Appreciating and Nurturing
Community-Based Leadership
Strong, community-based leadership
is critical to deep, sustainable change. Greater Boston is blessed with
hundreds of dynamic, thoughtful and hardworking leaders, many serving
as executive directors or in other major roles at community-based nonprofit
organizations. In this global era, it is important not only that these
leaders reflect the diverse communities they serve but also that they
see their work in the context of other fields and disciplines and even
other nations. In addition to developing close working relationships
with Greater Boston’s community-based leaders and encouraging
their development, the Foundation also seeks to acknowledge these leaders
and provide them with opportunities for reflection and fresh perspectives.
Assets
The Barr Foundation’s
many assets include its financial resources, trustees, staff members
and community partners. Activities supported by these assets are organized
into three general areas that often overlap and inform each other, including:
- Funding and otherwise supporting effective
nonprofit organizations, through a ‘by invitation only’

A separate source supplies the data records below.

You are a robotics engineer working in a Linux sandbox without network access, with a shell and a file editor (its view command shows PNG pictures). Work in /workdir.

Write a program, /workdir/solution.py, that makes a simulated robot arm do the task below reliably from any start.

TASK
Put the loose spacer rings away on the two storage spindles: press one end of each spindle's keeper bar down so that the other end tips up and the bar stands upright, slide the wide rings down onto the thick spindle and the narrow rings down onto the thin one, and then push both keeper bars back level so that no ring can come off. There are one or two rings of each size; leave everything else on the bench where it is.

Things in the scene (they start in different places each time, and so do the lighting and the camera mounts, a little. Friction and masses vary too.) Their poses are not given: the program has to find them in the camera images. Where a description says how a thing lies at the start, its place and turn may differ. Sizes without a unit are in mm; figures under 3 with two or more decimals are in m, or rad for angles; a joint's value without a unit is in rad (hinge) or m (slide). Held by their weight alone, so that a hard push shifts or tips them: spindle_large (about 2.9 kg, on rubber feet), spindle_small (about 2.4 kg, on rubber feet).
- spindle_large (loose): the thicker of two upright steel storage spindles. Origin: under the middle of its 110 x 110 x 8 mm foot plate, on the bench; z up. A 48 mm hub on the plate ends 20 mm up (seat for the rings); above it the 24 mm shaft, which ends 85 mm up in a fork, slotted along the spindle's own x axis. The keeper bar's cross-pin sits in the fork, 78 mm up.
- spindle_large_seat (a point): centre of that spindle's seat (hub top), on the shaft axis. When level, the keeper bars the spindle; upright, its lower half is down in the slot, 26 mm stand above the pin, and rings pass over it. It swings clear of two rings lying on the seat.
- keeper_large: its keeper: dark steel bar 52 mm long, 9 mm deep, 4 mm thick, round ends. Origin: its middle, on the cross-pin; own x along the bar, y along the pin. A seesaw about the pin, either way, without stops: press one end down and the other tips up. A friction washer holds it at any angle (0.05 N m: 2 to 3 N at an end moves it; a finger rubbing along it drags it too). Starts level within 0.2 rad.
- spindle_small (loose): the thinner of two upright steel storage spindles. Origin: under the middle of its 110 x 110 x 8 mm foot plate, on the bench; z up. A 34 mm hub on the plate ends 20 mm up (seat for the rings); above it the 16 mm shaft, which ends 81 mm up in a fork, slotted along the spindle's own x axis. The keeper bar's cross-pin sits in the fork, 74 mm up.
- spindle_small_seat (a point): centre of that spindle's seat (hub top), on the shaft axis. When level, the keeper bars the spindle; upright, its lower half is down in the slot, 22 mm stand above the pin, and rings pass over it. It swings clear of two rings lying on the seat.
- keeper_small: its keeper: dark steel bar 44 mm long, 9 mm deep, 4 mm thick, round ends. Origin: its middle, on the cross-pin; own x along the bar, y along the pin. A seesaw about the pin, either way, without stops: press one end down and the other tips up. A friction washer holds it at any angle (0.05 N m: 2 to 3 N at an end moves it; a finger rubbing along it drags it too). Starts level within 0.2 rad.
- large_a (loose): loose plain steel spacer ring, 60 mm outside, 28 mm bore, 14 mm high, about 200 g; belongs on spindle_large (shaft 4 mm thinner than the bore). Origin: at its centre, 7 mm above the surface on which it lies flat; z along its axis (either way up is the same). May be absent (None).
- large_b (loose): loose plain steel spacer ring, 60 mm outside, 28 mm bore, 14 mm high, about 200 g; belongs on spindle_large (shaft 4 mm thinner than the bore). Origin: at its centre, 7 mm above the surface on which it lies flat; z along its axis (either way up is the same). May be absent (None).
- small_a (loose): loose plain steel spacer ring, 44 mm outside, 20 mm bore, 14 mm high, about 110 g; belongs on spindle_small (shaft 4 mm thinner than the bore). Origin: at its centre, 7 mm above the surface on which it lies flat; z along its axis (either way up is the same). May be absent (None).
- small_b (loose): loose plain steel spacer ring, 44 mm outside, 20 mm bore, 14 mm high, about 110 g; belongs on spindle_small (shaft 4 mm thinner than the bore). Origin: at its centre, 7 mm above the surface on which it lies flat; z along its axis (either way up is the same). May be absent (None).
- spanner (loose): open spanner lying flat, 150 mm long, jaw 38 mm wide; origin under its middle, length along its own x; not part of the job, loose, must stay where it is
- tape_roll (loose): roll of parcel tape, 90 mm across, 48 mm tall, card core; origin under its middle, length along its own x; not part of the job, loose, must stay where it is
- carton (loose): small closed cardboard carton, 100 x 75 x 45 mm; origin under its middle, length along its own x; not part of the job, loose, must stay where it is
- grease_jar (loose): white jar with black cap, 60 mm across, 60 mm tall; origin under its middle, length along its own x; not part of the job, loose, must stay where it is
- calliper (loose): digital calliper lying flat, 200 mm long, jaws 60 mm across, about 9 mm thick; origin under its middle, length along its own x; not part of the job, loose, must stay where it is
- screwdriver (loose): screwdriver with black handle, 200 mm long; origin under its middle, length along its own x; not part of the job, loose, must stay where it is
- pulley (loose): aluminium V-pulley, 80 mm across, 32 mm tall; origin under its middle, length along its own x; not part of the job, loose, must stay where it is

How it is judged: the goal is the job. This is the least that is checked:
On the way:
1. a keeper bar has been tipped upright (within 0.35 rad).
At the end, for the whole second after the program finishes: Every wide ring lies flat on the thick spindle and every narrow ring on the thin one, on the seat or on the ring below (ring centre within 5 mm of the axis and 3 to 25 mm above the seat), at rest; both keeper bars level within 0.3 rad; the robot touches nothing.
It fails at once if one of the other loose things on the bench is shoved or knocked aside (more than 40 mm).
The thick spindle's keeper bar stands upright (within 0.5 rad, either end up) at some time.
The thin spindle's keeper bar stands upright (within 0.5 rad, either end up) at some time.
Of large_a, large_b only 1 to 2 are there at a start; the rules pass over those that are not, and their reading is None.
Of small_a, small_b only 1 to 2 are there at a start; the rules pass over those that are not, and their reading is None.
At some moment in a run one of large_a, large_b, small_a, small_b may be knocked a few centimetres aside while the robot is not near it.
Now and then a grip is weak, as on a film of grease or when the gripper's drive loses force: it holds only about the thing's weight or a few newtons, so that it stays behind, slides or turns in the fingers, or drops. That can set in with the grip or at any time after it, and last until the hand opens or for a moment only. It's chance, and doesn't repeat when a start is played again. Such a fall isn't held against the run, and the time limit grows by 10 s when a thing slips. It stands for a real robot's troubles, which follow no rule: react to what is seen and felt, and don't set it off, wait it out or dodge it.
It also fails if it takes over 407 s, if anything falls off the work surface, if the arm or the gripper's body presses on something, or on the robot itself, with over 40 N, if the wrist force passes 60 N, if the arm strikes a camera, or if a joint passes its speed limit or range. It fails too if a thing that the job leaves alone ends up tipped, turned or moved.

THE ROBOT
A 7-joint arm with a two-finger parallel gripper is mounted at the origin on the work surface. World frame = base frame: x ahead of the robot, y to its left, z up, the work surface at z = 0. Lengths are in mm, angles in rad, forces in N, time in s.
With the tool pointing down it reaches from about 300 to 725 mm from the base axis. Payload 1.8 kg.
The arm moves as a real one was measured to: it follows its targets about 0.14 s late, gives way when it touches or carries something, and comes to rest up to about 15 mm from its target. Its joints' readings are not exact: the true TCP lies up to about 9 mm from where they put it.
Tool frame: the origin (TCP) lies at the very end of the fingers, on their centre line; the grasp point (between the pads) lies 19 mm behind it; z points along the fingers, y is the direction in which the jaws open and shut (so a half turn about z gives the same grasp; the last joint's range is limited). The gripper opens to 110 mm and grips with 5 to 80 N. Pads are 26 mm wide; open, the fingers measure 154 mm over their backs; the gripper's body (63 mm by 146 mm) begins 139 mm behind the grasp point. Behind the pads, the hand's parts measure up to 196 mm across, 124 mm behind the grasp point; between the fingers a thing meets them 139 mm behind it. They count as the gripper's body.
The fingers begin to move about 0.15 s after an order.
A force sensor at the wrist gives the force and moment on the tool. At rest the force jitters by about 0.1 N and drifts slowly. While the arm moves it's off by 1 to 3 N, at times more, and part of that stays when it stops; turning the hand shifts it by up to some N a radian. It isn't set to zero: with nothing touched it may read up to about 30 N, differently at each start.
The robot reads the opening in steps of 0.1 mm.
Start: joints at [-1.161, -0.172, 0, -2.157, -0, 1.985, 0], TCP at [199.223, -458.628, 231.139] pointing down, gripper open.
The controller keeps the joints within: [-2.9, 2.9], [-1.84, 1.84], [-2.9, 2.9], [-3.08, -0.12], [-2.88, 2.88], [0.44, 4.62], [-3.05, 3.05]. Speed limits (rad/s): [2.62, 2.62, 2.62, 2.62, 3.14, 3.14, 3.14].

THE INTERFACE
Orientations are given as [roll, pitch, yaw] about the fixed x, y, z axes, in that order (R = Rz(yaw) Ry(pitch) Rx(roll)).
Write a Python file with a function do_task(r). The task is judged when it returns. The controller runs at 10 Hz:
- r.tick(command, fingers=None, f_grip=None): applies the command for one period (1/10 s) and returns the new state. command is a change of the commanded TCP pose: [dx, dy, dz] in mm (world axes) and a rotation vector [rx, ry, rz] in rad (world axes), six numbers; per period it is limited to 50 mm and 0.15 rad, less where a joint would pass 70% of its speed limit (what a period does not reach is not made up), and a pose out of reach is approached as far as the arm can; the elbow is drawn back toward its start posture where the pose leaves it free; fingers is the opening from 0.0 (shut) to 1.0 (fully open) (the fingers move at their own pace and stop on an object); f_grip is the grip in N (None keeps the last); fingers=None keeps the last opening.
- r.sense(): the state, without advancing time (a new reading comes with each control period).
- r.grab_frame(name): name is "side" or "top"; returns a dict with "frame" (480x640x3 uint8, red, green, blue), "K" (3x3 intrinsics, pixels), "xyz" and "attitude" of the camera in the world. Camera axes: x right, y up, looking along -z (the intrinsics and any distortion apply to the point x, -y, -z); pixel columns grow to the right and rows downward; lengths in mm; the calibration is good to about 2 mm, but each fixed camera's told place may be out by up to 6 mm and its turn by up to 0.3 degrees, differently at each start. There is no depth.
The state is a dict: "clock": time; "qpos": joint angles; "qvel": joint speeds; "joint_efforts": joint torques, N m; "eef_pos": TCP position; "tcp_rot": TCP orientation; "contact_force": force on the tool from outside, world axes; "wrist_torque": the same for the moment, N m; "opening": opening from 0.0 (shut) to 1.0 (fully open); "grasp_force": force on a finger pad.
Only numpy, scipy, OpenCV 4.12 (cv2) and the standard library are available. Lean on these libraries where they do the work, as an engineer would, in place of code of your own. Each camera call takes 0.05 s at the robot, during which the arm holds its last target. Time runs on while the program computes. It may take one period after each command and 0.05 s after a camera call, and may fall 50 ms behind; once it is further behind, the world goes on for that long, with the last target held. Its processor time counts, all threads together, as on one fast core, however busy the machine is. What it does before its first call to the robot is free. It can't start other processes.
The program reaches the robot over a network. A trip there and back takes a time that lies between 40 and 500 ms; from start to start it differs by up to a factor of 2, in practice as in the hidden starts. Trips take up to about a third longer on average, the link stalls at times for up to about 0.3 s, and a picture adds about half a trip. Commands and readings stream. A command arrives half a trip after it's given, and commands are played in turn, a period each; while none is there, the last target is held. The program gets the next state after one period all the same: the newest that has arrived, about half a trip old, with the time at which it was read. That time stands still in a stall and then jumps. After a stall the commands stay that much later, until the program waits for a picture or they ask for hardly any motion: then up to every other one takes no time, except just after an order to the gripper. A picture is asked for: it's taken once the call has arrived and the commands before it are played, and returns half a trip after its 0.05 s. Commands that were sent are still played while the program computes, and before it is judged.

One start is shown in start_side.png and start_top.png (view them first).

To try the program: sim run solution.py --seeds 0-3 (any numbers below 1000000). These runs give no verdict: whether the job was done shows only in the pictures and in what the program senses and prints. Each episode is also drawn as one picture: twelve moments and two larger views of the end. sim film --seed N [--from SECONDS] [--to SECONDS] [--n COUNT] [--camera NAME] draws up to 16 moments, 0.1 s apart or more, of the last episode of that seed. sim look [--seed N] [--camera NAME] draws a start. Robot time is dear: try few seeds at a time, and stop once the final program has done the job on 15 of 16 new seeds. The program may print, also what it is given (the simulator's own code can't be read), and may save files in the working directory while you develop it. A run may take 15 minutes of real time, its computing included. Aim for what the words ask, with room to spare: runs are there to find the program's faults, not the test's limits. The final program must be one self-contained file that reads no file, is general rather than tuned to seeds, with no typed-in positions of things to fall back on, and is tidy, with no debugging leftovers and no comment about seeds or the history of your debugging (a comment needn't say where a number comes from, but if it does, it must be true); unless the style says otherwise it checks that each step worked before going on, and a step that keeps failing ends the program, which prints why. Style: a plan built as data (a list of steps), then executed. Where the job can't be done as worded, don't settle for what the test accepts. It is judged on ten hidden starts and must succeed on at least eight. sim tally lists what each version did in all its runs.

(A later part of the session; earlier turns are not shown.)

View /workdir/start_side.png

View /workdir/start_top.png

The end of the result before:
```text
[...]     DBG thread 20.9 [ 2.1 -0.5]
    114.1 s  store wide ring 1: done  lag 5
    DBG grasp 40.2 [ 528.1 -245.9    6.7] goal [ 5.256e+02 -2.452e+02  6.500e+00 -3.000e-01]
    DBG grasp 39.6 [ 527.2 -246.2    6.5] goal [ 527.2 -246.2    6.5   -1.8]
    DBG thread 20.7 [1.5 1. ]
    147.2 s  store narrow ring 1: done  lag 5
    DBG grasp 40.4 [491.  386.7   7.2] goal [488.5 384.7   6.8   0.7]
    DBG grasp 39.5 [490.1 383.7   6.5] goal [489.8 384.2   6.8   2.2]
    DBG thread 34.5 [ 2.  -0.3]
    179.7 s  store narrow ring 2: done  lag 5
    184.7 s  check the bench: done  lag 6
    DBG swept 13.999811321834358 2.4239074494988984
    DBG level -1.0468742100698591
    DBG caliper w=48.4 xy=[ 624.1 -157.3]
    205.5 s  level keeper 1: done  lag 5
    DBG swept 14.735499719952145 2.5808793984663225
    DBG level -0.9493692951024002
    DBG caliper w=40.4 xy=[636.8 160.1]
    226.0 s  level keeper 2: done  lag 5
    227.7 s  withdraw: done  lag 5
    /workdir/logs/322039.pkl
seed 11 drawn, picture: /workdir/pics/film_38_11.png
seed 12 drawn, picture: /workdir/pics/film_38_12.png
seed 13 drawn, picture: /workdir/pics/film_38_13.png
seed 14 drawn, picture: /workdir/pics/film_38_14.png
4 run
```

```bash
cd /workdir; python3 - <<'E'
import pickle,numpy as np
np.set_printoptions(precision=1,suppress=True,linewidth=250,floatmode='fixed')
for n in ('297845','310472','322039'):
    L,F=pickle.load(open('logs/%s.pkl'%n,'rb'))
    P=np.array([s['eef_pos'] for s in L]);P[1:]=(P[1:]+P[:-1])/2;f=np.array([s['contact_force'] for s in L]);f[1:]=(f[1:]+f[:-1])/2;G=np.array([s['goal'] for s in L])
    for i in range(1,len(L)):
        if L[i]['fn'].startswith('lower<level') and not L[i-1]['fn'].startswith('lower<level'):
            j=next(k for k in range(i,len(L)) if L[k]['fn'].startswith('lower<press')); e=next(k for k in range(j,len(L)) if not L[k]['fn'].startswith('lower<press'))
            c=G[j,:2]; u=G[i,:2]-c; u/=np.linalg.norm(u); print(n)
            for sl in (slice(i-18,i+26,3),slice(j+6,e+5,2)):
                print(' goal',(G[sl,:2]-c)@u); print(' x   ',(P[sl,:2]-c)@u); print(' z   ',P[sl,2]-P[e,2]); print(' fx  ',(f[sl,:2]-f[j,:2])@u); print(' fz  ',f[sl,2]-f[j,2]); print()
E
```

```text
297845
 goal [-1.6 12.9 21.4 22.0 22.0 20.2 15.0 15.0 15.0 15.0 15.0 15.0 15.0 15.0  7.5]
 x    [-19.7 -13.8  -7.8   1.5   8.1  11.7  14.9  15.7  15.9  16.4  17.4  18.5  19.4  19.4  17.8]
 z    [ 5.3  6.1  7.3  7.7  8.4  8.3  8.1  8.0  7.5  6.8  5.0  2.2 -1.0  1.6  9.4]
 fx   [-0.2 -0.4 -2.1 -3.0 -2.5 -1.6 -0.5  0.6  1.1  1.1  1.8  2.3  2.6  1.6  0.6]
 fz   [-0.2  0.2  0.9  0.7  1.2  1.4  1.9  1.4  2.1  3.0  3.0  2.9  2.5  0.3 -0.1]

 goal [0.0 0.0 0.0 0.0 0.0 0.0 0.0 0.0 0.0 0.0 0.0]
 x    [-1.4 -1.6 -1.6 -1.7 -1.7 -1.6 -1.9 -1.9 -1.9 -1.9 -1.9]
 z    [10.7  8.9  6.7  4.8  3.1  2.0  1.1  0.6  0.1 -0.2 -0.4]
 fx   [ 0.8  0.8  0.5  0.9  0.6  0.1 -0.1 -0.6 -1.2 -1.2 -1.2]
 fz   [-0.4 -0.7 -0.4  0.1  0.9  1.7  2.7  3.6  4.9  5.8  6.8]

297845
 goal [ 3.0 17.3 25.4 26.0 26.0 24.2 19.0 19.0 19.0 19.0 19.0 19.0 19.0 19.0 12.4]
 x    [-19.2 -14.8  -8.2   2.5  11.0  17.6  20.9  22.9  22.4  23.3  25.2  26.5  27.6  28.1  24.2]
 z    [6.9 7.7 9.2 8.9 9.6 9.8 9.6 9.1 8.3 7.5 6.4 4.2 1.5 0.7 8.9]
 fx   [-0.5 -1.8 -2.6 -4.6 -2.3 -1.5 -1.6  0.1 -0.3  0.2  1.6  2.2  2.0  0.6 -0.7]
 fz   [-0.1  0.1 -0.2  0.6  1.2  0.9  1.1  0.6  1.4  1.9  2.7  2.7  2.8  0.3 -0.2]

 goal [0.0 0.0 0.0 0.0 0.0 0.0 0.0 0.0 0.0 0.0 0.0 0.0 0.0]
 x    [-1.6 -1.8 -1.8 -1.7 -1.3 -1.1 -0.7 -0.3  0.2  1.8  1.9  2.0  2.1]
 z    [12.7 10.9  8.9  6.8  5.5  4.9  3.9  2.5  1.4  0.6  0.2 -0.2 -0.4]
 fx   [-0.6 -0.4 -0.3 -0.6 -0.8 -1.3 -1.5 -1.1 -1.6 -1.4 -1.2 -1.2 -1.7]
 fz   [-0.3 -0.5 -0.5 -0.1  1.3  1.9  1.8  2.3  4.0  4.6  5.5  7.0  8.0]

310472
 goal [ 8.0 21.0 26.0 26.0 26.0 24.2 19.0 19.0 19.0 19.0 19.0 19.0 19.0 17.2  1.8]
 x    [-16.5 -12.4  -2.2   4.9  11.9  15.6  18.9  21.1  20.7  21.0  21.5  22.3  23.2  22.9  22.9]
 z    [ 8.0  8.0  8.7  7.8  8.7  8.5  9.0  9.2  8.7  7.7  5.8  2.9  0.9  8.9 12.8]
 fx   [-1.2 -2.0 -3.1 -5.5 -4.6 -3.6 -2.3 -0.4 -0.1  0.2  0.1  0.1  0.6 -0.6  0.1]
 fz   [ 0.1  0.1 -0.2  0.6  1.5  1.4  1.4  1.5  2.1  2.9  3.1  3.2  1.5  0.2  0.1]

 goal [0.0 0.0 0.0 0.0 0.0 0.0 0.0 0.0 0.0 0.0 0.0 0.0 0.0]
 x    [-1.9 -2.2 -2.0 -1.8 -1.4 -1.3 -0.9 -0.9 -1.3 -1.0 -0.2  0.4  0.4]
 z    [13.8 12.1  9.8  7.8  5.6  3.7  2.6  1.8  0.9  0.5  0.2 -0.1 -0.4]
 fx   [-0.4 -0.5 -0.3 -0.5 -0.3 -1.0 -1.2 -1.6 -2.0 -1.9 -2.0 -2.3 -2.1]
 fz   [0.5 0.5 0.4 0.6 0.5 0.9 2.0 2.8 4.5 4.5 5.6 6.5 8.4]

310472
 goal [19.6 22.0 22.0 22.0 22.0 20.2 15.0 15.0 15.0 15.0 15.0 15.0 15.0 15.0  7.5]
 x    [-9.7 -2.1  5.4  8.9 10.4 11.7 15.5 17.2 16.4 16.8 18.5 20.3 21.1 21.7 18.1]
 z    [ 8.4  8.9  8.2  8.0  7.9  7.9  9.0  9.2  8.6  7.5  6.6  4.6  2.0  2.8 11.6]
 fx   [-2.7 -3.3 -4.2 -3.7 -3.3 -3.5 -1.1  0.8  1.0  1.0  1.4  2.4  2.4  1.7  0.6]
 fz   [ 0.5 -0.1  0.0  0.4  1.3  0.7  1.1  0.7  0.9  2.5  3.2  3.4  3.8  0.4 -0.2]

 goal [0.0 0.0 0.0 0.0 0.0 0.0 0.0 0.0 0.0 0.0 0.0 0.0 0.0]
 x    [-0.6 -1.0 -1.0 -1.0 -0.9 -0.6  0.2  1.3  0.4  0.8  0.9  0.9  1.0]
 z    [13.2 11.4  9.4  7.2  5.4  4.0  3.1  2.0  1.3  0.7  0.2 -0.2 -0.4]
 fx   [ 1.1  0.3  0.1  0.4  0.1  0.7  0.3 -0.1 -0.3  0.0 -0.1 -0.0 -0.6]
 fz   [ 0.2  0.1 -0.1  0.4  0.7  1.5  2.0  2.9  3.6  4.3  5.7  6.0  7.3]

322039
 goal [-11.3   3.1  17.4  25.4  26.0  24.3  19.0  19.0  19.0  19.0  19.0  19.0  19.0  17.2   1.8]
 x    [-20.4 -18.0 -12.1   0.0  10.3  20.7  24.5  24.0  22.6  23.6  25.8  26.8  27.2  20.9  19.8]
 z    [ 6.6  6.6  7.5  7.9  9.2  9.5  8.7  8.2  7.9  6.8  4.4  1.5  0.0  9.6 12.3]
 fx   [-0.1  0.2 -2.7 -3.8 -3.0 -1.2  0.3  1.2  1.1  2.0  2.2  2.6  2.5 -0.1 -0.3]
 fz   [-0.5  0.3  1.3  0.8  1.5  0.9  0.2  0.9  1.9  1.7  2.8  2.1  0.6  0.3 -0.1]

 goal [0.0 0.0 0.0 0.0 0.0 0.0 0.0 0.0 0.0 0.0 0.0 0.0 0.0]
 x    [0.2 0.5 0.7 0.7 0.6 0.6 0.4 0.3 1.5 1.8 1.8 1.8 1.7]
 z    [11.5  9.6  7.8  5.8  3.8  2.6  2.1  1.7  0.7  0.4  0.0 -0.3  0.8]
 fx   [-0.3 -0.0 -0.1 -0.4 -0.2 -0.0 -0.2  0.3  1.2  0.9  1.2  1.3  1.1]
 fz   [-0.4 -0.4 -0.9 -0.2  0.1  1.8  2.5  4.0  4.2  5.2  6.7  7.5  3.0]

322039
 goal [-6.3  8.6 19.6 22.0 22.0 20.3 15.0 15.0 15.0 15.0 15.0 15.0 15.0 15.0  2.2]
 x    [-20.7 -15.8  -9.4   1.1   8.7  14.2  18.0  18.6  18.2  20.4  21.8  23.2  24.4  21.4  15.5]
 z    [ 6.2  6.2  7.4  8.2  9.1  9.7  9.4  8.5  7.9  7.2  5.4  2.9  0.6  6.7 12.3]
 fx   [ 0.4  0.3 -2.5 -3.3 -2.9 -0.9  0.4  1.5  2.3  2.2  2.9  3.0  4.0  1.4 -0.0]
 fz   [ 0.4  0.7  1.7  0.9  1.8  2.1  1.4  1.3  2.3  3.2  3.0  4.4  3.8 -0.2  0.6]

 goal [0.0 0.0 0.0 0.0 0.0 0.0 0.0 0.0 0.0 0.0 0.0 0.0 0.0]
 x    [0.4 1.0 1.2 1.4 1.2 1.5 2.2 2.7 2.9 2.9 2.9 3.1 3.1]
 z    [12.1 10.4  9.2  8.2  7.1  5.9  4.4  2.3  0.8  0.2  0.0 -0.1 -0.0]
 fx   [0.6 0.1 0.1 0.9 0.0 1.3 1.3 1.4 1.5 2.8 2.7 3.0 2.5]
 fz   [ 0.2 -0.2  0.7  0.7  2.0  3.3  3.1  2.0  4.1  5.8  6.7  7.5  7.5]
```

proposal process that provides general operating support, technical
assistance, grants for program expenses, and capital assistance;
- Networks, including ongoing relationships
and partnerships with individuals, organizations, other funders, and
entire sectors; and
- Knowledge, to help our staff and grantees
develop the most effective programs, communicate with each other,
and track outcomes and progress.
Staffing
and Partnerships
Barr Foundation staff members
work in close collaboration with each other and with numerous community
partners, including other funders, government, nonprofit organizations,
and coalitions and interest groups. The Foundation also relies on consultants
and intermediaries with deep experience and expertise in its funding
areas to expand our understanding of important issues and maximize our
resources.
Tools
A number of specific tools
assist Foundation staff members and our partners, including:
Systems Maps and
other aids—that provide detailed charts of the many
systems within which the Foundation conducts its work (including government,
nonprofit alliances, etc.), their relationship to each other and to
other systems;
Logic models—
a simple, linear way to visualize the various ways that particular strategies
play out;
Narratives—a
more nuanced articulation of strategies and outcomes;
Knowledge Management—including
databases, websites and other methods of tracking and organizing our
work—and, when needed, new research that adds to the body of knowledge
which already informs our funding areas;
Grantee Clusters—bringing
together nonprofit organizations that are working on the same issues
or related issues to encourage open communication, alignment of goals,
information sharing and even beneficial alliances;
Sector Investments—involving,
in some cases, large grants to intermediary organizations familiar with
a specific field and well-equipped to provide small grants and technical
assistance to individual nonprofit organizations; and
Evaluation—feedback
on grants and other activities in order to learn and inform future funding
decisions and other work as well as help others improve.